Dengan tujuan yang berbeda, sistem kepesertaan dan manfaat juga memiliki ketentuan masing-masing.
Manfaat BPJS Kesehatan
Peserta BPJS Kesehatan berhak mendapatkan berbagai layanan medis berbasis sistem rujukan berjenjang. Beberapa manfaat yang dapat digunakan antara lain:
- Rawat jalan dan rawat inap
- Pemeriksaan kesehatan dasar
- Operasi medis
- Layanan obat sesuai formularium nasional
- Penanganan keadaan darurat
- Perlindungan untuk kehamilan dan persalinan
Semua layanan dapat digunakan tanpa biaya tambahan selama peserta mengikuti alur pelayanan yang berlaku dan fasilitas kesehatan bekerja sama dengan BPJS.

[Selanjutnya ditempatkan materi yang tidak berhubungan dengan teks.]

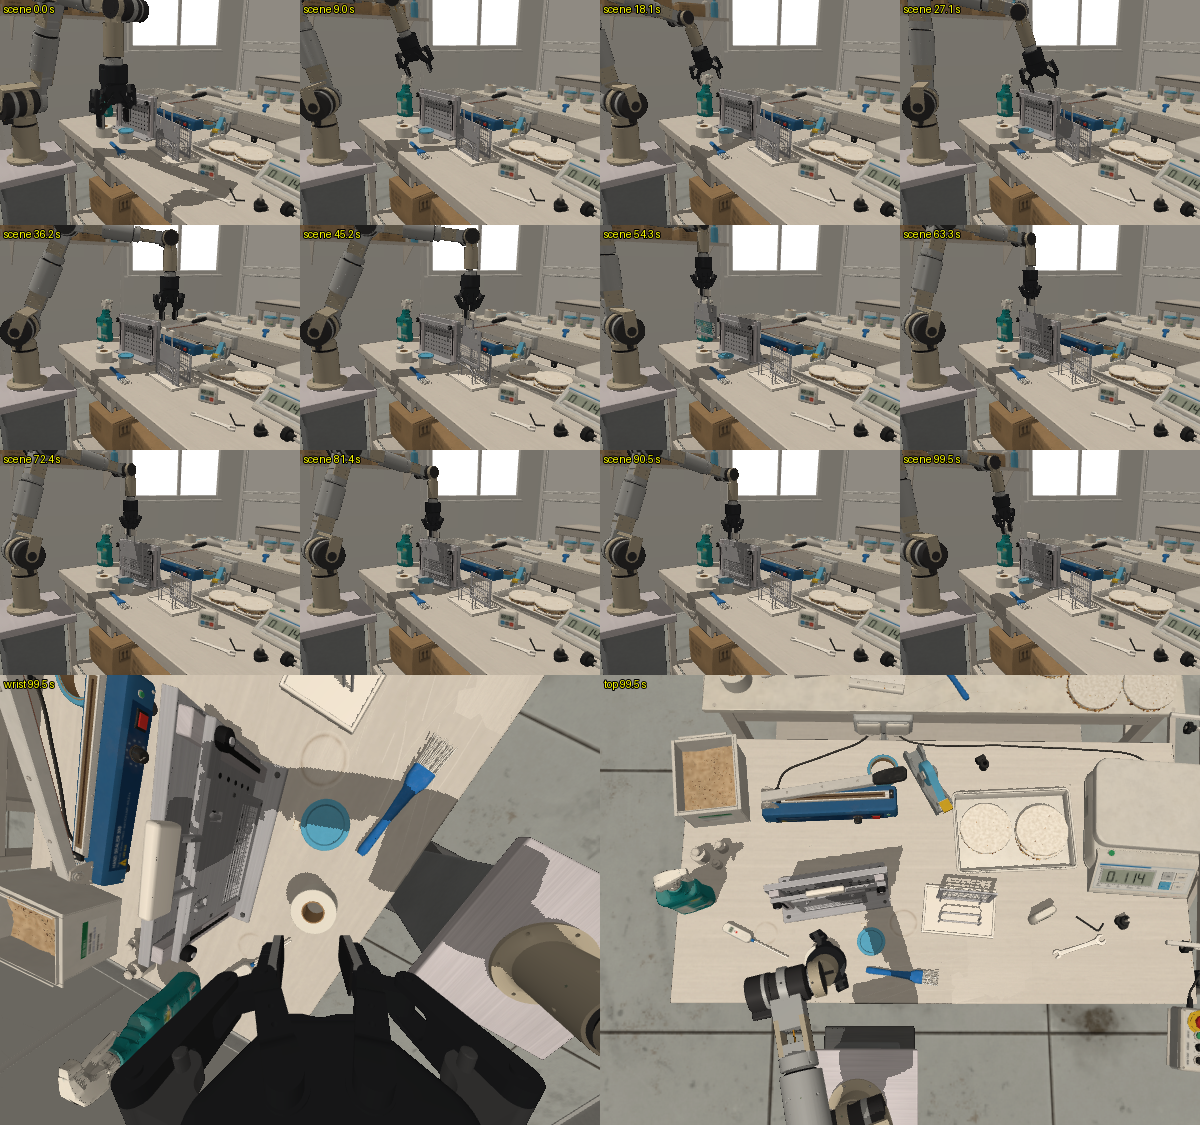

Manfaat BPJS Ketenagakerjaan
Berbeda dengan BPJS Kesehatan, program ini menyediakan manfaat berbasis perlindungan kerja. Jenis manfaat tergantung jenis kepesertaan dan program yang diikuti, di antaranya:
- Jaminan Kecelakaan Kerja (JKK): perlindungan penuh saat kecelakaan kerja atau perjalanan dinas.
- Jaminan Hari Tua (JHT): tabungan bagi peserta yang bisa dicairkan setelah pensiun atau berhenti bekerja.

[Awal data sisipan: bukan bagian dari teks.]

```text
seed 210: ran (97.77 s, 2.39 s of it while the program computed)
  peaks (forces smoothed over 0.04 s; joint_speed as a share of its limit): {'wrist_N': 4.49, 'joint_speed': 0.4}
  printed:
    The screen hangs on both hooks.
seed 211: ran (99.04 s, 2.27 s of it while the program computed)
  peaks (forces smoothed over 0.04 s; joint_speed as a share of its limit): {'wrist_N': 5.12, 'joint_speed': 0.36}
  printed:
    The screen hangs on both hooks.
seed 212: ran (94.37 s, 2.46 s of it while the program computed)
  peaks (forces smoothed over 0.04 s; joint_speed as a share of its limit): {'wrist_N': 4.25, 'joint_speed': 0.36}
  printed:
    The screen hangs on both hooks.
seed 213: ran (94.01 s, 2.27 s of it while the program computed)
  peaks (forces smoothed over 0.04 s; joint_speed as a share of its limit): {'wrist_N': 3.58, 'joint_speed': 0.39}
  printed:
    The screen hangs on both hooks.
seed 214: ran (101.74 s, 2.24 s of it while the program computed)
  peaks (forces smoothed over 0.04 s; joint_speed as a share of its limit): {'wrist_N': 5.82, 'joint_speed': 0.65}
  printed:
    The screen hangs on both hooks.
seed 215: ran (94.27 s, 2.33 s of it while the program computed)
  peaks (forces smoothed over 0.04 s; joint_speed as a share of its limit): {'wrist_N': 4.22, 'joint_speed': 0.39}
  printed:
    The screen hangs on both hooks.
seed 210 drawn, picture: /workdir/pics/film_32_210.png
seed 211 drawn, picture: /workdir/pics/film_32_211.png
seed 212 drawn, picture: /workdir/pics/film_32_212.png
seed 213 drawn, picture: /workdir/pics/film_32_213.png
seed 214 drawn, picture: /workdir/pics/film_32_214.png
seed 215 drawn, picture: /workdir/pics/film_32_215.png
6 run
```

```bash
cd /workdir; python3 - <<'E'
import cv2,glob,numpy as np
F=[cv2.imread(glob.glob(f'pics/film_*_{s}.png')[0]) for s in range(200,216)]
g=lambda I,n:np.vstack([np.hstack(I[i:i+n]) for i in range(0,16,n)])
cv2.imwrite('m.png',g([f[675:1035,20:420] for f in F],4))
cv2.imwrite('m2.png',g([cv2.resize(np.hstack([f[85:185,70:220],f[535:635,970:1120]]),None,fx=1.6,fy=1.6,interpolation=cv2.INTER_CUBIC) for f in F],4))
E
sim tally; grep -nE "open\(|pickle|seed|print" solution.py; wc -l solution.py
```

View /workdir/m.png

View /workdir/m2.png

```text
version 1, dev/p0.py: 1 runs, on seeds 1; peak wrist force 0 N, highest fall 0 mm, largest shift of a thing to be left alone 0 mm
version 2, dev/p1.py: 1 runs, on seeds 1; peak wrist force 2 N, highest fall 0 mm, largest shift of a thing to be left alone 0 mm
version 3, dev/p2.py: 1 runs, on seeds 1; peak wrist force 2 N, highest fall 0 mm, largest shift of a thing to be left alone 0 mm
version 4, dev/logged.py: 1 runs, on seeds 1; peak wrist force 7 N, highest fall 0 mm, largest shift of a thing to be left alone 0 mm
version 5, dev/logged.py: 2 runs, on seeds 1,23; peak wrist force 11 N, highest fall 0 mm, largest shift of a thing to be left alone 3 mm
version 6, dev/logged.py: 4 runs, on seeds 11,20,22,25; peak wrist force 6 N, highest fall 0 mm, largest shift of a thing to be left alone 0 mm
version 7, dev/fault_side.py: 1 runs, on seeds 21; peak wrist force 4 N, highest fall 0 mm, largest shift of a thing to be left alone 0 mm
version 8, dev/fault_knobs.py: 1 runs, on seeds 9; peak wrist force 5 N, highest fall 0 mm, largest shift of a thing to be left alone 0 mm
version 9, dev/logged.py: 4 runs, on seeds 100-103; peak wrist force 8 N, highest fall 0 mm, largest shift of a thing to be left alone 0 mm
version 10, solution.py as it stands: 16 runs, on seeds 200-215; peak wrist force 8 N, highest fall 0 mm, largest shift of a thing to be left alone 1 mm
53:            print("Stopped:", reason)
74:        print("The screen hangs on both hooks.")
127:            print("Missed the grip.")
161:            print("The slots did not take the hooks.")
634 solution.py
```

- Jaminan Kematian (JKM): santunan bagi ahli waris peserta.
- Jaminan Pensiun (JP): manfaat bulanan setelah memasuki masa pensiun.
- Jaminan Kehilangan Pekerjaan (JKP): dukungan finansial sementara dan pelatihan kerja ketika PHK.
Dengan pilihan program ini, peserta dapat merencanakan perlindungan jangka panjang.
Perbedaan Sistem Iuran
Setiap program memiliki skema pembayaran yang berbeda:
Iuran BPJS Kesehatan
Peserta mandiri membayar sesuai kelas layanan yang dipilih.
Sementara pekerja formal membayar iuran dengan sistem potongan gaji.
Pemerintah juga menanggung iuran bagi masyarakat kurang mampu yang masuk kategori PBI dan terdaftar pada Data Tunggal Sosial Ekonomi Nasional (DTSEN).
Iuran BPJS Ketenagakerjaan
Iuran disesuaikan dengan jenis program yang diikuti.
Pekerja penerima upah membayar iuran melalui pemotongan gaji bulanan, sedangkan pekerja mandiri dapat memilih paket iuran sesuai kemampuan dan kebutuhan.
Peserta yang Wajib Terdaftar
BPJS Kesehatan berlaku untuk seluruh warga negara, baik pekerja formal, informal, pelajar, maupun masyarakat umum.
Setiap individu wajib menjadi peserta.
BPJS Ketenagakerjaan diwajibkan bagi pekerja penerima upah, pekerja mandiri, serta pemberi kerja yang mempekerjakan karyawan.
Kesimpulan
BPJS Kesehatan dan BPJS Ketenagakerjaan memiliki fungsi yang berbeda dan saling melengkapi.
BPJS Kesehatan memberikan perlindungan akses layanan kesehatan, sedangkan BPJS Ketenagakerjaan melindungi pekerja dari risiko ekonomi akibat kecelakaan kerja, PHK, hingga hari tua.
Dengan memahami perbedaan manfaat, iuran, dan perlindungan, masyarakat dapat memaksimalkan layanan yang tersedia dan merencanakan masa depan dengan lebih aman.